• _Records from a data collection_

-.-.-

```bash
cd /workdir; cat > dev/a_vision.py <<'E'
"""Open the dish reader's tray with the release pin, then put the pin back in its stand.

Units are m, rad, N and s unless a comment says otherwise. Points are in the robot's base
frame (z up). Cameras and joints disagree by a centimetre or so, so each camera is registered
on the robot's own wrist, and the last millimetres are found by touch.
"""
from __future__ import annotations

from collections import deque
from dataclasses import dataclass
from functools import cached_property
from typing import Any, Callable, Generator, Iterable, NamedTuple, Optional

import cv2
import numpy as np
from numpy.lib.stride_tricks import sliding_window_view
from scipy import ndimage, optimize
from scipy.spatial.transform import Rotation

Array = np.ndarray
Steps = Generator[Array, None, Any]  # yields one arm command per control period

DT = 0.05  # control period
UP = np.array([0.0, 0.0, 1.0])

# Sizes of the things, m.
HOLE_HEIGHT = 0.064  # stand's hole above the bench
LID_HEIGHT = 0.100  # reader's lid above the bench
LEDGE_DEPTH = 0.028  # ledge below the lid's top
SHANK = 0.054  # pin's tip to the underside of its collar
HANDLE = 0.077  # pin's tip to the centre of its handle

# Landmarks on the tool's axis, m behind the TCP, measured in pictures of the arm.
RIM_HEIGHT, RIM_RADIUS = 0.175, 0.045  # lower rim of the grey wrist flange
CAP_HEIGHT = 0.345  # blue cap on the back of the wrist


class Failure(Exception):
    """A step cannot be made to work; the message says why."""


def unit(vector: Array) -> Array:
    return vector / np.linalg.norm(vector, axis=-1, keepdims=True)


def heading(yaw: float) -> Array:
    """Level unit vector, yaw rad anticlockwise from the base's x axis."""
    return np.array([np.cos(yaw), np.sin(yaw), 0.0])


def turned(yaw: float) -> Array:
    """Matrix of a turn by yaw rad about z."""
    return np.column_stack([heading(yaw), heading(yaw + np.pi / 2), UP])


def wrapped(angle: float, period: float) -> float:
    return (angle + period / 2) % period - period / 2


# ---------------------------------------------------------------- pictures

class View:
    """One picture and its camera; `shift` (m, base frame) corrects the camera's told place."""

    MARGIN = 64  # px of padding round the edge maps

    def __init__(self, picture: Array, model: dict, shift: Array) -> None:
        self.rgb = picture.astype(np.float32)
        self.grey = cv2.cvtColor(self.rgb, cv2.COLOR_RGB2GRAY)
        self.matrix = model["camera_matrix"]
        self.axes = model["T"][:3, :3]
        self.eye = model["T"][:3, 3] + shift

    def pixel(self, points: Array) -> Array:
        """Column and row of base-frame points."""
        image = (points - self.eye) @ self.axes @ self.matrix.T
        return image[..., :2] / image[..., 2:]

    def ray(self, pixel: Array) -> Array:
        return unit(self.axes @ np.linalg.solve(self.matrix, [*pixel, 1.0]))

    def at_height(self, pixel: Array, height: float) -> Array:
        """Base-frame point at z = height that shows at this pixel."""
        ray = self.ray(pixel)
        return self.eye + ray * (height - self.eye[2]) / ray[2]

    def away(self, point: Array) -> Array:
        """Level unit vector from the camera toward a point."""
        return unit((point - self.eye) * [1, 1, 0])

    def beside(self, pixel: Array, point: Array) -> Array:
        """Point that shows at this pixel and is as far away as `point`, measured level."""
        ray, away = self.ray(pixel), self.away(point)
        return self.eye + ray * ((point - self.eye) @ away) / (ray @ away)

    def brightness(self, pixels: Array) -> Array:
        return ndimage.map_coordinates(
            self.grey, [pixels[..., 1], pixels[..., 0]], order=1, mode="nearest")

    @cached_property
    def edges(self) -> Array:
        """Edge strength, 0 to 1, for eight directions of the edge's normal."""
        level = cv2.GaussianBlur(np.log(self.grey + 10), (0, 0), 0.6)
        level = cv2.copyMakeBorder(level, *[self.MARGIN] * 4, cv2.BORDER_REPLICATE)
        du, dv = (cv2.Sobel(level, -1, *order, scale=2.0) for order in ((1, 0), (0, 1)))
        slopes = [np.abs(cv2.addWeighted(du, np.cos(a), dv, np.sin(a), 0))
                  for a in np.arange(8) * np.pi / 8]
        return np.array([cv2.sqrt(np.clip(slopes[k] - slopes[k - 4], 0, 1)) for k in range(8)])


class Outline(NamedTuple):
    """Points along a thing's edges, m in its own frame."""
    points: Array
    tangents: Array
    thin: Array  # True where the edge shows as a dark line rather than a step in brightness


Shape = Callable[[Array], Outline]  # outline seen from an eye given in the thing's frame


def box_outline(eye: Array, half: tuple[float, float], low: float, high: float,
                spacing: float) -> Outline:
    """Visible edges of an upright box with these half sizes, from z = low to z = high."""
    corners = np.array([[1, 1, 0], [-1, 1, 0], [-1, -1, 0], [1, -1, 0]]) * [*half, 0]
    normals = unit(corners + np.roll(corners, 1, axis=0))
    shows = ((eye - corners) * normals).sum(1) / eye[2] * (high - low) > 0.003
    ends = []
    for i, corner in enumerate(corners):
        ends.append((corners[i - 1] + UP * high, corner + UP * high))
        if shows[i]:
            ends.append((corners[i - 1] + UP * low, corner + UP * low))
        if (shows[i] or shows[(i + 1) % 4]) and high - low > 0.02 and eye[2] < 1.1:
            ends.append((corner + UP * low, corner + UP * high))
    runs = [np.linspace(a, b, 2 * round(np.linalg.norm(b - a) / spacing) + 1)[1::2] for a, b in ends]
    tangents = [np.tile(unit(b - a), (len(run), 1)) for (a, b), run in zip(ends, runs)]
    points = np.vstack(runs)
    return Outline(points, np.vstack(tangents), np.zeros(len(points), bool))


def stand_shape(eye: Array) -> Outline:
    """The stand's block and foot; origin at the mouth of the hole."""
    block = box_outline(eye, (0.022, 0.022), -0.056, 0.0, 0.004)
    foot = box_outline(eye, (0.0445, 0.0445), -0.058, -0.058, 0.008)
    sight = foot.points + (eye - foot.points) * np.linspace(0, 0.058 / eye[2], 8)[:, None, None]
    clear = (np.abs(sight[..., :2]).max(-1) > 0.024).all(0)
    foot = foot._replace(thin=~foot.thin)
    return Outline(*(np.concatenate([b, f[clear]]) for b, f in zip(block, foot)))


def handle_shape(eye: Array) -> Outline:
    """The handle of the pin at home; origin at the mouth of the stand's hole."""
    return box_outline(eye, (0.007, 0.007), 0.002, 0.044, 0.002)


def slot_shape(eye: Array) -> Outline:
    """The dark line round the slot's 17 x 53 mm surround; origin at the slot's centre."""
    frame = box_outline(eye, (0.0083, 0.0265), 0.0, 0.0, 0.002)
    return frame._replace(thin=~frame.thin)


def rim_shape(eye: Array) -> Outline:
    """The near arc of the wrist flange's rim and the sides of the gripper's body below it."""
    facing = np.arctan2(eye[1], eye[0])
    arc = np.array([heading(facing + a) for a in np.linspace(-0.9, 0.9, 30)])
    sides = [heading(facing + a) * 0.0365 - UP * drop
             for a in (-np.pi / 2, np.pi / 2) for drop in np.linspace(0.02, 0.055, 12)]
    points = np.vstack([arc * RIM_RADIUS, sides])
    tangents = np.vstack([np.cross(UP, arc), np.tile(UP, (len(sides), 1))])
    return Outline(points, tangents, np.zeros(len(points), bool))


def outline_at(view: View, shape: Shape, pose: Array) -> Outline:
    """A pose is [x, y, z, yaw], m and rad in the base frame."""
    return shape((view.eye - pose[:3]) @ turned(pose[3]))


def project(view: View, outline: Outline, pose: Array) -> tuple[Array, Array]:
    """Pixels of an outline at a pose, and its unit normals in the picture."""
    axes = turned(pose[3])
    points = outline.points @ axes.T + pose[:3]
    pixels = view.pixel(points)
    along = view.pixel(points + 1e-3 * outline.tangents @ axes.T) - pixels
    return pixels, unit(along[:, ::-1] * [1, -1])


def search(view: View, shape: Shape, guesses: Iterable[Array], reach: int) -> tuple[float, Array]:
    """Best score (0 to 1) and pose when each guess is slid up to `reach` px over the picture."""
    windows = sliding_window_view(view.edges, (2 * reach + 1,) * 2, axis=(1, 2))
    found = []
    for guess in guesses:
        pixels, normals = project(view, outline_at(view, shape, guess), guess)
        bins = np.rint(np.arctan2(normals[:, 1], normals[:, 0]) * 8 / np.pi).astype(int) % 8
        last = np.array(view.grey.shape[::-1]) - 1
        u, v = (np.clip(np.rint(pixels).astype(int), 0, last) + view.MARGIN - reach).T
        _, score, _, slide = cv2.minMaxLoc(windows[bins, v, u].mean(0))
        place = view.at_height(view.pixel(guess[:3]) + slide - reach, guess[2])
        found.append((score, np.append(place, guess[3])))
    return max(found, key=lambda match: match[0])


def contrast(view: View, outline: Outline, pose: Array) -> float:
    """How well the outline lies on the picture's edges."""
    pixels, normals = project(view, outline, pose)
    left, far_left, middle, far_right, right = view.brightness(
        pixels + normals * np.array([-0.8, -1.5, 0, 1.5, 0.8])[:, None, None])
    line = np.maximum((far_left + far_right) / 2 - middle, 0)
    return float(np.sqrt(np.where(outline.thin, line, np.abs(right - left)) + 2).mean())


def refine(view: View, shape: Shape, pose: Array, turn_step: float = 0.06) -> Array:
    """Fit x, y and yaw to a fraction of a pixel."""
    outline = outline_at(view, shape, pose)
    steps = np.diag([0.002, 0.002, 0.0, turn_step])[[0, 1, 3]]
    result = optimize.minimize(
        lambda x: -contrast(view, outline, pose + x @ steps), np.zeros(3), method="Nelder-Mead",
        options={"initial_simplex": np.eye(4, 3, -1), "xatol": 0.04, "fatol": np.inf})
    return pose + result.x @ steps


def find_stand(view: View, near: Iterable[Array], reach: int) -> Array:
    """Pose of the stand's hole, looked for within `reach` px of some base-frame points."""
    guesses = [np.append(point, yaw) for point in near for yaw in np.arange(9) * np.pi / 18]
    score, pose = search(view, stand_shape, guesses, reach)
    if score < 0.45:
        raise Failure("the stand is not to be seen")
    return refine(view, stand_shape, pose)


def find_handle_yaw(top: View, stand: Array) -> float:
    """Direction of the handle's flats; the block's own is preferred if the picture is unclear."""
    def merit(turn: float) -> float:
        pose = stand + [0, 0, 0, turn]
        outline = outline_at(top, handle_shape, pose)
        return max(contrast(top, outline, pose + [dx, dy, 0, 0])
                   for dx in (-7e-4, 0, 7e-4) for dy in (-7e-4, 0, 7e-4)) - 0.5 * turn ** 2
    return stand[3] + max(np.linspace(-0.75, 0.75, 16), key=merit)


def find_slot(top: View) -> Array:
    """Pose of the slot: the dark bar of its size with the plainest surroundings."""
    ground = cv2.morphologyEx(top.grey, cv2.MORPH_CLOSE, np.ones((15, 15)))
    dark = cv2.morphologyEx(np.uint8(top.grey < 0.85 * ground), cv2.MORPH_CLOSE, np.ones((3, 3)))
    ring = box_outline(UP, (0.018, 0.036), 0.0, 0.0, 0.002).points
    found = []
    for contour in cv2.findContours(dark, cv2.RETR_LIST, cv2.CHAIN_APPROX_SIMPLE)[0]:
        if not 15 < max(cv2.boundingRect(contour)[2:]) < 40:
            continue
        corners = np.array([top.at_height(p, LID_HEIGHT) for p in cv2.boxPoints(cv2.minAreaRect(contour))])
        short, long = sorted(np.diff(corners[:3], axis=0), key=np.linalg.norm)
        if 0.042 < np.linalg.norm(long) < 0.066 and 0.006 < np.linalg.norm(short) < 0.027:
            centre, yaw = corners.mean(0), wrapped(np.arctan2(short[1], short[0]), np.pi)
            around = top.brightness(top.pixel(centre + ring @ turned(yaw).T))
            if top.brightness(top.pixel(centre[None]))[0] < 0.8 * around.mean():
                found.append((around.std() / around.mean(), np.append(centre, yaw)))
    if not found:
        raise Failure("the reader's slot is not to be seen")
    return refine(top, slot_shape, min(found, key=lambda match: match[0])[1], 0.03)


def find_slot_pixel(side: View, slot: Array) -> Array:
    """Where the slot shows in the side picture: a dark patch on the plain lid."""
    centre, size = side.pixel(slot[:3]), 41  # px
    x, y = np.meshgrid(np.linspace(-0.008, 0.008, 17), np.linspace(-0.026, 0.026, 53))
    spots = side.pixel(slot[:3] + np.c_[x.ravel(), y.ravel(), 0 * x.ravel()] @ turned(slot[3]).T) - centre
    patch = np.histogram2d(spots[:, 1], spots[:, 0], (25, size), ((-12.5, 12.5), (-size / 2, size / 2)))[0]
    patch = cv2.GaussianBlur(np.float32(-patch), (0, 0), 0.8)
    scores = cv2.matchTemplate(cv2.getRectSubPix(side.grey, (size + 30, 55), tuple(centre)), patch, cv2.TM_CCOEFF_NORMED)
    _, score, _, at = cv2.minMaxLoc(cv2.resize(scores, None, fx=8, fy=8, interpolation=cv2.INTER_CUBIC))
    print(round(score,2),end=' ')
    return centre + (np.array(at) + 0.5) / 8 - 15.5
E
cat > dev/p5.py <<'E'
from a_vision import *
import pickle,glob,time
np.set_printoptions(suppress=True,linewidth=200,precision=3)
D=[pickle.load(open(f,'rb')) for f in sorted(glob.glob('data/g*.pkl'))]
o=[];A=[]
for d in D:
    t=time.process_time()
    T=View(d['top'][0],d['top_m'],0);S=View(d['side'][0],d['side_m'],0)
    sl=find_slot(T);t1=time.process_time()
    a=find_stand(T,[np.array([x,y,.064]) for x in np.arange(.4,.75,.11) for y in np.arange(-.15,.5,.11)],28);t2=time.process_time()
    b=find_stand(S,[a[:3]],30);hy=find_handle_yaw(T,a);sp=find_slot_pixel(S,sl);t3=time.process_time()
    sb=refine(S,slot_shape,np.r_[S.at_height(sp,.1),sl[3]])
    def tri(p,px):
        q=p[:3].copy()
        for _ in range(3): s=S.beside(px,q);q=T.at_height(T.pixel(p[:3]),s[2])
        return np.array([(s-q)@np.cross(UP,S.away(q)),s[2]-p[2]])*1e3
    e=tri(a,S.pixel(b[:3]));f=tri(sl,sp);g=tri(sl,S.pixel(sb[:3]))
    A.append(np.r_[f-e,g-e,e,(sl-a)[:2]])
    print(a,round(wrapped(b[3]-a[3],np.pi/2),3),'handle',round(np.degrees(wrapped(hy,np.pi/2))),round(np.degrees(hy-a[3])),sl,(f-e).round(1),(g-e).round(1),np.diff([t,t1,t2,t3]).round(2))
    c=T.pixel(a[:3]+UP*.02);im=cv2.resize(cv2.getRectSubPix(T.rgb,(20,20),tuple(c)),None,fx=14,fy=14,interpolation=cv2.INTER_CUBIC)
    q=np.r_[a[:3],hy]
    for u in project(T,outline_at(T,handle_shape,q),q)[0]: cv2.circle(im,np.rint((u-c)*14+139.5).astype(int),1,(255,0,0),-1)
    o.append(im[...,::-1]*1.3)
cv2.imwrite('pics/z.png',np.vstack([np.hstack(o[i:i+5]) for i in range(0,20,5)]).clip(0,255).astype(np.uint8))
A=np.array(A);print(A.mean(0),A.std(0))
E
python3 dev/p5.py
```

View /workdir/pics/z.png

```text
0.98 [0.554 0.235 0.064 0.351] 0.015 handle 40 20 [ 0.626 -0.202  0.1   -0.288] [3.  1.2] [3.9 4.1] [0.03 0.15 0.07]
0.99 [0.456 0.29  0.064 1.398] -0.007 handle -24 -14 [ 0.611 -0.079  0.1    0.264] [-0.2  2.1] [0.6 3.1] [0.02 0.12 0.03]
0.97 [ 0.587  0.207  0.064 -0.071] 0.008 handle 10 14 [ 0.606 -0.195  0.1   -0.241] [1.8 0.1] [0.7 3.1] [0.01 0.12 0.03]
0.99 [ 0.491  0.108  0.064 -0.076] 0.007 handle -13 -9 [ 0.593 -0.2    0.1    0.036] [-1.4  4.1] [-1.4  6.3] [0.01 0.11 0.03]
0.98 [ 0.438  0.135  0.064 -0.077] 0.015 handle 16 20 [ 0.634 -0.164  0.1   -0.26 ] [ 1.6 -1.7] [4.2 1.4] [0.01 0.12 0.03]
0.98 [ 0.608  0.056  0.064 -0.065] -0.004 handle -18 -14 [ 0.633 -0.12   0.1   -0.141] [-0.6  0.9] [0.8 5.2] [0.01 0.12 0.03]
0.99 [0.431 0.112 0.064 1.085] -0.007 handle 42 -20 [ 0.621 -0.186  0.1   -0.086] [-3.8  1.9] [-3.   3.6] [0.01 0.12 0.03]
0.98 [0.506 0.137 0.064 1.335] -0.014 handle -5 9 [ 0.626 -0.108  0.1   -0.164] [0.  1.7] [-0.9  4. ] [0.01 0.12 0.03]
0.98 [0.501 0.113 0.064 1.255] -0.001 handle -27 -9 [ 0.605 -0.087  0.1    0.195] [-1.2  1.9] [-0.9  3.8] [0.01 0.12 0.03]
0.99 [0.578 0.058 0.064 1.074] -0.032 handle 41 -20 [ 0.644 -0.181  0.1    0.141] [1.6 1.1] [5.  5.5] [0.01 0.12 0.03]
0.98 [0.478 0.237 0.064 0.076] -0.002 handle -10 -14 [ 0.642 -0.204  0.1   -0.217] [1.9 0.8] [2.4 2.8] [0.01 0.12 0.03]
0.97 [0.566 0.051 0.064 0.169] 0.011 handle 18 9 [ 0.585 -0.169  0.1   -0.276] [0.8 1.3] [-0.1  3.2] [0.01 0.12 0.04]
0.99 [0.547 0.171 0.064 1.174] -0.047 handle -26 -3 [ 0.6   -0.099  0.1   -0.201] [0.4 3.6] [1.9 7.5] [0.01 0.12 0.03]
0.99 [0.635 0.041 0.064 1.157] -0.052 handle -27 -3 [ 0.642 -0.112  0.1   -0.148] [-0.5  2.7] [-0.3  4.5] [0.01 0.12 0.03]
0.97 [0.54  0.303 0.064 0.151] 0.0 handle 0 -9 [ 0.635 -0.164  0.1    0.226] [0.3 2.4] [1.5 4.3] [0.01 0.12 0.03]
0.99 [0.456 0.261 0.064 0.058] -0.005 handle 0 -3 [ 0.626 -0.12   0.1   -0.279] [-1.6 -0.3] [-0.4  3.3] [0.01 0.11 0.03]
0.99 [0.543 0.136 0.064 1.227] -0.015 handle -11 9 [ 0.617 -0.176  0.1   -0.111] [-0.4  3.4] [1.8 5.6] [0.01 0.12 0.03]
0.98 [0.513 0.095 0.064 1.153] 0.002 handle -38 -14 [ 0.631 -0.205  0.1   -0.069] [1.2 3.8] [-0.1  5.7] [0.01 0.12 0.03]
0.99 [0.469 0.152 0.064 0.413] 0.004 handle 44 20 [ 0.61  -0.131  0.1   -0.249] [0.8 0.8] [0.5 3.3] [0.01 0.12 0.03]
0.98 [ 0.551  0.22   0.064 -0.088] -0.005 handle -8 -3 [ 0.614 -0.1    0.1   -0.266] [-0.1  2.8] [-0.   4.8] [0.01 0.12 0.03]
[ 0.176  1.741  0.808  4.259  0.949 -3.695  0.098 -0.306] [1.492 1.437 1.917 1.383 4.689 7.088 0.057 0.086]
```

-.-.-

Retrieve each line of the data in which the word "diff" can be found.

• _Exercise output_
        short, long = sorted(np.diff(corners[:3], axis=0), key=np.linalg.norm)
    print(a,round(wrapped(b[3]-a[3],np.pi/2),3),'handle',round(np.degrees(wrapped(hy,np.pi/2))),round(np.degrees(hy-a[3])),sl,(f-e).round(1),(g-e).round(1),np.diff([t,t1,t2,t3]).round(2))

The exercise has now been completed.